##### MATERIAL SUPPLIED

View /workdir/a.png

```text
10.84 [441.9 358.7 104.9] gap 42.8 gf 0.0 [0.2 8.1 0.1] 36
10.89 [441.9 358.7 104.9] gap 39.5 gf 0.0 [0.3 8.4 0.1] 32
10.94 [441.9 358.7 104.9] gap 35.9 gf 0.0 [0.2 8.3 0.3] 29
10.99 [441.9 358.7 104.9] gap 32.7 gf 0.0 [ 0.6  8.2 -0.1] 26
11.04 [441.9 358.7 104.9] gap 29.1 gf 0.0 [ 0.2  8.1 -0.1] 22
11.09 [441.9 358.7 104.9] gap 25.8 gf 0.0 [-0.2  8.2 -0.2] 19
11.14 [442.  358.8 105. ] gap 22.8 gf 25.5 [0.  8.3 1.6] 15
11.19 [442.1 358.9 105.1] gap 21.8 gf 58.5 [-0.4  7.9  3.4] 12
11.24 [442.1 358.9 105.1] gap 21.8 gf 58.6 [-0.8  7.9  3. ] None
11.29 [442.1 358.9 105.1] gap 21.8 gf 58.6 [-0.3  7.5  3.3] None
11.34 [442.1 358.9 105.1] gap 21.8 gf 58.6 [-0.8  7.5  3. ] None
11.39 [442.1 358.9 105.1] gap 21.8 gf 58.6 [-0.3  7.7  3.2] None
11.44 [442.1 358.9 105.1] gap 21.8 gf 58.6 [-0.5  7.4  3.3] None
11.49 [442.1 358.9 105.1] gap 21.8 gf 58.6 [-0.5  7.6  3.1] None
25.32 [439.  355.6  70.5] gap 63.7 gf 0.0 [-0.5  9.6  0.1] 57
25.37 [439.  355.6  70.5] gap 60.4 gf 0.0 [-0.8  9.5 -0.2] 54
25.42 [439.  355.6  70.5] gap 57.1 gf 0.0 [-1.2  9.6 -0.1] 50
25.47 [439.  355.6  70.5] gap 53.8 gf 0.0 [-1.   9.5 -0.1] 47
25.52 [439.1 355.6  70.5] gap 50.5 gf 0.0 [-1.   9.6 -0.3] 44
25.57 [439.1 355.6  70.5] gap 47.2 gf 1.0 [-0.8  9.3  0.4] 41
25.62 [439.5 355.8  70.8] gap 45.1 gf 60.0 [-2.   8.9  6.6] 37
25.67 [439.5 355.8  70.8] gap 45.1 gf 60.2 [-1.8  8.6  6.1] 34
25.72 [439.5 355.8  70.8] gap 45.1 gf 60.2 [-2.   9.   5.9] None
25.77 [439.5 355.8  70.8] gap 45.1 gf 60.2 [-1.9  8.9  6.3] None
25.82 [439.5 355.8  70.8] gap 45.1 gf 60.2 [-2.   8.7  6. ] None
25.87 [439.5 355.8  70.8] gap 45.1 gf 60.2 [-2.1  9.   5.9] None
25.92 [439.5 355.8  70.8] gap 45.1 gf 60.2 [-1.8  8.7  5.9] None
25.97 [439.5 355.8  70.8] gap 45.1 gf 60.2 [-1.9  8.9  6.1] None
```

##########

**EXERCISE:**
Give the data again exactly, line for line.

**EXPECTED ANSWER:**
View /workdir/a.png

```text
10.84 [441.9 358.7 104.9] gap 42.8 gf 0.0 [0.2 8.1 0.1] 36
10.89 [441.9 358.7 104.9] gap 39.5 gf 0.0 [0.3 8.4 0.1] 32
10.94 [441.9 358.7 104.9] gap 35.9 gf 0.0 [0.2 8.3 0.3] 29
10.99 [441.9 358.7 104.9] gap 32.7 gf 0.0 [ 0.6  8.2 -0.1] 26
11.04 [441.9 358.7 104.9] gap 29.1 gf 0.0 [ 0.2  8.1 -0.1] 22
11.09 [441.9 358.7 104.9] gap 25.8 gf 0.0 [-0.2  8.2 -0.2] 19
11.14 [442.  358.8 105. ] gap 22.8 gf 25.5 [0.  8.3 1.6] 15
11.19 [442.1 358.9 105.1] gap 21.8 gf 58.5 [-0.4  7.9  3.4] 12
11.24 [442.1 358.9 105.1] gap 21.8 gf 58.6 [-0.8  7.9  3. ] None
11.29 [442.1 358.9 105.1] gap 21.8 gf 58.6 [-0.3  7.5  3.3] None
11.34 [442.1 358.9 105.1] gap 21.8 gf 58.6 [-0.8  7.5  3. ] None
11.39 [442.1 358.9 105.1] gap 21.8 gf 58.6 [-0.3  7.7  3.2] None
11.44 [442.1 358.9 105.1] gap 21.8 gf 58.6 [-0.5  7.4  3.3] None
11.49 [442.1 358.9 105.1] gap 21.8 gf 58.6 [-0.5  7.6  3.1] None
25.32 [439.  355.6  70.5] gap 63.7 gf 0.0 [-0.5  9.6  0.1] 57
25.37 [439.  355.6  70.5] gap 60.4 gf 0.0 [-0.8  9.5 -0.2] 54
25.42 [439.  355.6  70.5] gap 57.1 gf 0.0 [-1.2  9.6 -0.1] 50
25.47 [439.  355.6  70.5] gap 53.8 gf 0.0 [-1.   9.5 -0.1] 47
25.52 [439.1 355.6  70.5] gap 50.5 gf 0.0 [-1.   9.6 -0.3] 44
25.57 [439.1 355.6  70.5] gap 47.2 gf 1.0 [-0.8  9.3  0.4] 41
25.62 [439.5 355.8  70.8] gap 45.1 gf 60.0 [-2.   8.9  6.6] 37
25.67 [439.5 355.8  70.8] gap 45.1 gf 60.2 [-1.8  8.6  6.1] 34
25.72 [439.5 355.8  70.8] gap 45.1 gf 60.2 [-2.   9.   5.9] None
25.77 [439.5 355.8  70.8] gap 45.1 gf 60.2 [-1.9  8.9  6.3] None
25.82 [439.5 355.8  70.8] gap 45.1 gf 60.2 [-2.   8.7  6. ] None
25.87 [439.5 355.8  70.8] gap 45.1 gf 60.2 [-2.1  9.   5.9] None
25.92 [439.5 355.8  70.8] gap 45.1 gf 60.2 [-1.8  8.7  5.9] None
25.97 [439.5 355.8  70.8] gap 45.1 gf 60.2 [-1.9  8.9  6.1] None
```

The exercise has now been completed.